The F-Word and Why You Should Feel Free To Use It.

A few months ago, I introduced one of my least favorite f-words to the 10x Cohort: Fear. Today, I’m bringing out another whopper.

Fail.

Does it make you cringe? Feel like the end of the world? Like a loser?

A lot of founders, CEOs, and entrepreneurs hate that word—mostly because they don’t use it correctly.

After all, there’s a reason why only a handful of companies make it big, and the rest don’t. It’s because for every one way there is to succeed, there are a hundred ways to fail. Bad ideas, poor execution, poor team chemistry, and not having the courage to try in the first place—all spectacular ways to fall off the radar.

Successful businesses accept failure as a very real option.
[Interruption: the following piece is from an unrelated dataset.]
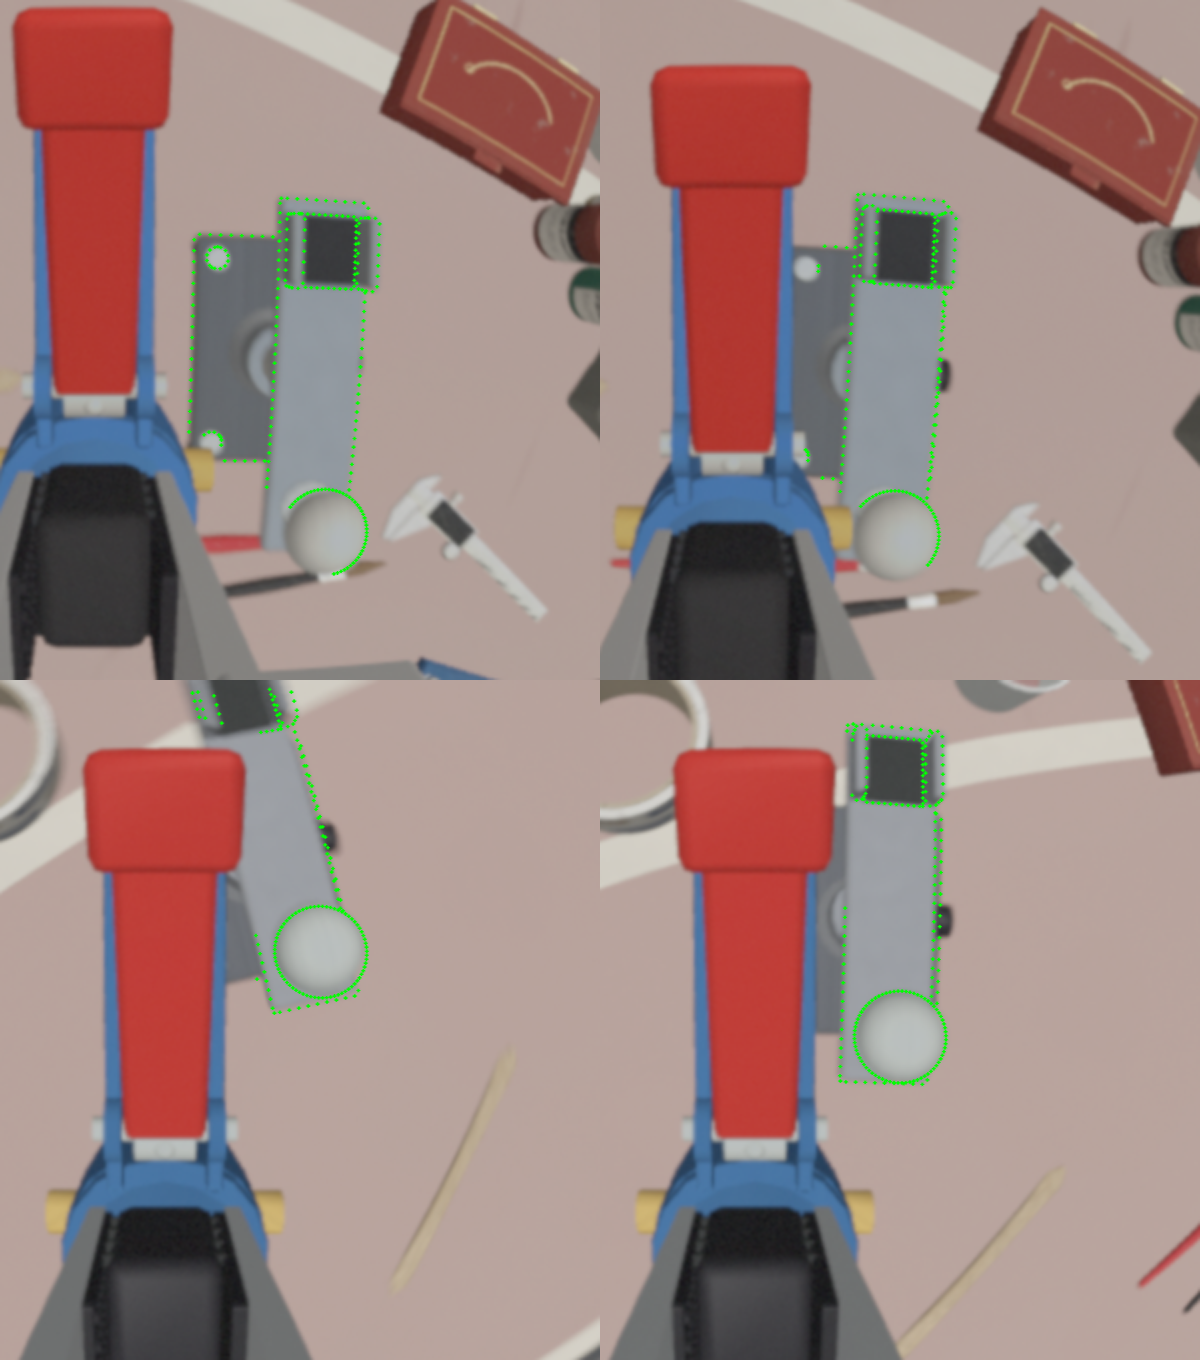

Jeff Bezos has admitted that Amazon Prime looked horrible on paper, yet he knew they had to try it (things seem to have worked out). Airbnb almost didn’t make it out of bed. Reddit literally “faked it ‘til they made it.”

Trust me. I’ve been there, too. Remind me to tell you about my $20,000 mistake.

As I (and several successful CEOs and founders apparently) see it, failure is only an f-bomb if you don’t experience it and then learn from it. It isn’t a test. It’s a tool. When used appropriately, it can help you learn how to pivot and prioritize. Quickly.

So let’s treat it as a tool.

Think about your last project that didn’t go so hot.

  1. What did I love about it?

  2. What did I learn from it?

  3. If I had to do it all over again, would I?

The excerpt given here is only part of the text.